Napa's warm climate lends itself to blockbuster wines, but is this stereotype set in stone? SUSAN KEEVIL heads to California in search of wines that strive for real elegance.

I guess that’s the terroir we’re faced with,’ sighs Mark Beringer of Duckhorn Wine Company. ‘It’s hot here. The sugars are high. Big wines just happen.’ Softening things up to get gentler, more food-friendly wines is difficult. ‘We can try to avoid high sugars by taxing the vine, by letting it load up with fruit, and then dropping a lot of it at veraison. We can also put in cover crops. We do these things so the vine hurries up and gets things ripe before 28 Brix (sugar levels),’ he explains. But mostly these tricks simply don’t work. ‘Low-yield vines find it too easy to ripen in Napa – you can’t tax them enough’.

Beringer and Biagi

Nobody’s going to stand over the vines and force them to struggle (the maxim is ‘great wines come from vines that strive’). Beringer and his co-winemaker Anthony Biagi are young and savvy enough to realise there’s a strong market for what comes naturally: big, ripe ‘blockbuster’ wines. But they also know that complexity is of key importance.
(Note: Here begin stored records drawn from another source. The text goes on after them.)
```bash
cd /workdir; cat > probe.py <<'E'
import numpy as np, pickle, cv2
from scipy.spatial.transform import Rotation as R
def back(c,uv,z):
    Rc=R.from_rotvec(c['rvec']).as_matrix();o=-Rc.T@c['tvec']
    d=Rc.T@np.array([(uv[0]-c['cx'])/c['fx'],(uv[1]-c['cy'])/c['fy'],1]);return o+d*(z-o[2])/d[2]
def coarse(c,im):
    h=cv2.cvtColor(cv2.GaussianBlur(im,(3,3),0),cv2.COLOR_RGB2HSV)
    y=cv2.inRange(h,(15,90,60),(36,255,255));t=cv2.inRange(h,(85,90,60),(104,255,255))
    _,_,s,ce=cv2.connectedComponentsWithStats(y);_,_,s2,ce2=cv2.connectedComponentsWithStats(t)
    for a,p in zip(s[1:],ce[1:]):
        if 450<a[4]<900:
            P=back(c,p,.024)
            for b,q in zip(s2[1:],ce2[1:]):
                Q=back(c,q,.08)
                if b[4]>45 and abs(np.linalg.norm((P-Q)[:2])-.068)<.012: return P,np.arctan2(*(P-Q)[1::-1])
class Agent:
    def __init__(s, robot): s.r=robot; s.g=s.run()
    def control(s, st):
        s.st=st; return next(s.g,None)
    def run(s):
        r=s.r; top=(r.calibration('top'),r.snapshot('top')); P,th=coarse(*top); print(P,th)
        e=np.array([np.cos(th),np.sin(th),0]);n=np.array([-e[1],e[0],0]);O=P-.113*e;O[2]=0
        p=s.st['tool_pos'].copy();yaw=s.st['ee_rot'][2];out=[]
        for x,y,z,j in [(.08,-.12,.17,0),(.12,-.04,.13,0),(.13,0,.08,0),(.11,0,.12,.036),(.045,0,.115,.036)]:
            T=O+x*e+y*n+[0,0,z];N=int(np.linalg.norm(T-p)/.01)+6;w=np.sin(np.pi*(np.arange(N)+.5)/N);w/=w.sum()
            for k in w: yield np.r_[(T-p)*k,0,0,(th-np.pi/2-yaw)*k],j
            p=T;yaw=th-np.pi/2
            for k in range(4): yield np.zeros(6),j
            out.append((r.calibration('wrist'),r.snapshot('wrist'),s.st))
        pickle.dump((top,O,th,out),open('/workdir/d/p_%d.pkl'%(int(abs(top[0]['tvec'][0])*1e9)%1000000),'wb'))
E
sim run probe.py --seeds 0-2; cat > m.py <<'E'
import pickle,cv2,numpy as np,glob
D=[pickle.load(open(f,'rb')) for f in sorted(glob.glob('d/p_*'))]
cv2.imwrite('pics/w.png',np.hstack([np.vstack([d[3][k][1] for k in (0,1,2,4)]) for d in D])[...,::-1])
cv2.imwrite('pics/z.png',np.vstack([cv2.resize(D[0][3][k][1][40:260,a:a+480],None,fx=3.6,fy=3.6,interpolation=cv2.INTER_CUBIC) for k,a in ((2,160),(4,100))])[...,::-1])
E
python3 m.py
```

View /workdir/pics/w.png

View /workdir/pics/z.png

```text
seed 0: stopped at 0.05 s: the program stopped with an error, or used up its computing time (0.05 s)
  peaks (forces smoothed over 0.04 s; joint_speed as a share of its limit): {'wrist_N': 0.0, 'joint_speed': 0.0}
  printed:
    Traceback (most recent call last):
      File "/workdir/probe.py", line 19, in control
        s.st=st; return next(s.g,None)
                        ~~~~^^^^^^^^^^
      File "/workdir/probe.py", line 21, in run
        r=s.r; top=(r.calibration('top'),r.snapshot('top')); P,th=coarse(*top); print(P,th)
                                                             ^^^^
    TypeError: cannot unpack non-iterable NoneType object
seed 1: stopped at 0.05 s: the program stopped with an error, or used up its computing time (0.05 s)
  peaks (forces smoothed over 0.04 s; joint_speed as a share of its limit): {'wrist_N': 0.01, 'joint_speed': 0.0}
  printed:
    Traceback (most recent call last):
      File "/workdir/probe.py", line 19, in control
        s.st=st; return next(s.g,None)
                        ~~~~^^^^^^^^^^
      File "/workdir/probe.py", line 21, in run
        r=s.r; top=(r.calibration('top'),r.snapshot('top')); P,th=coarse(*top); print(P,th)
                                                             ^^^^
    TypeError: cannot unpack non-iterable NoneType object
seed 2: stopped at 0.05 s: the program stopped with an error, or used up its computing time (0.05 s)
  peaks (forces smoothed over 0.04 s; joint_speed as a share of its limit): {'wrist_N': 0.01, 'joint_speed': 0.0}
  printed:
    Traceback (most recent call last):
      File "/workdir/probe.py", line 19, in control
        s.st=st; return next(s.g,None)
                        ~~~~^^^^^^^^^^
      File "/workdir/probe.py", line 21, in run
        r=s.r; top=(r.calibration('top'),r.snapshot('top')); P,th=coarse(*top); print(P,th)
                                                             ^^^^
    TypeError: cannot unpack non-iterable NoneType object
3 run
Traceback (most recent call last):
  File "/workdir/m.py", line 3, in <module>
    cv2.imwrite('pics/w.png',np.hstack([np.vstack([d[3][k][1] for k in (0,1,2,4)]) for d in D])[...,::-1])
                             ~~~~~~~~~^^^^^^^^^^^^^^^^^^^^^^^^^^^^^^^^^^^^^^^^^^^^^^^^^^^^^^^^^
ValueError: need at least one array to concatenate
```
‘We’ve got into a rut thinking by numbers in California, so we’ve decided to go out in the vineyard at Duckhorn and do something different. We’ve spent too long picking by Brix. Now we pick when things “feel” ready, when the seeds turn brown, the leaves start yellowing and the wood starts hardening. This way the wines are a little more soft, a little more expressive of the terroir.’Duckhorn wines have the classic Napa profile – big and bold – and though Tony and Mark don’t particularly want them to get too burly, they’re not going to lose any sleep over them. With strong, structured Cabernets full of ripe, appealing blueberry and blackcurrant fruit, their wines stack up right next in line to the high-scoring California Cults, and fetch prices accordingly. They’re lovely big wines, so why should they do anything differently? Further down the Valley, Robert Sinskey has an opinion. ‘I can’t stand testosterone wines,’ he says. ‘Wine should take you on a journey. What you’ll see across the board with all our wines is subtlety. If a wine has given itself up on first taste, it’s done – boring. You should learn, as on a first date, more and more about the person or wine with each experience.’
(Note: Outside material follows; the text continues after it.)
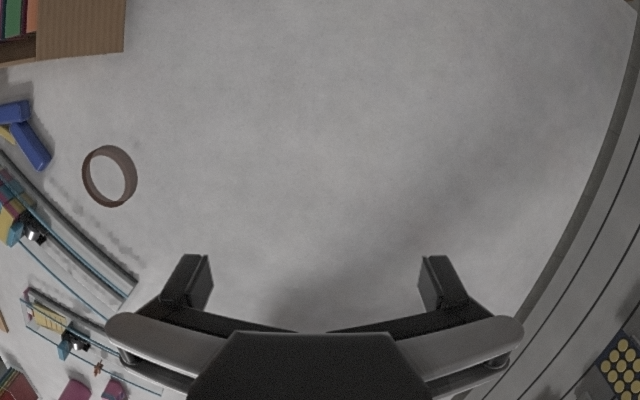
Like his wines perhaps, Sinskey is earnest and less flamboyant than other Napa growers. His is the kind of brooding, insistent passion of someone who knows he’s in the minority. For him, balance in a wine revolves around mineral acidity, and while the acidity comes forward, alcohol and tannin are sent back. ‘The heat of alcohol exacerbates tannins,’ says Sinskey. ‘There used to be a feeling that you needed tannin, but if you’re surly when you’re young, you’re surly when you’re old as far as I can see. It doesn’t necessarily soften.’ To keep acidity to the fore, he sources his fruit from the cooler, more southerly Stags Leap district of Napa – much of his fruit is sourced in Carneros, too. He and his wife Maria have a real consciousness about food (she is a chef of some standing in the Valley), which has led them both to see what they feel is a real flaw in traditional American winemaking. ‘People have gone too far with lower and lower acidity until the wine starts to resemble milkshake. Our benchmark is a sort of Burgundian minerality, with the complexity of Bordeaux – not a dollop of cherry but more stone fruit character and more good acidity!’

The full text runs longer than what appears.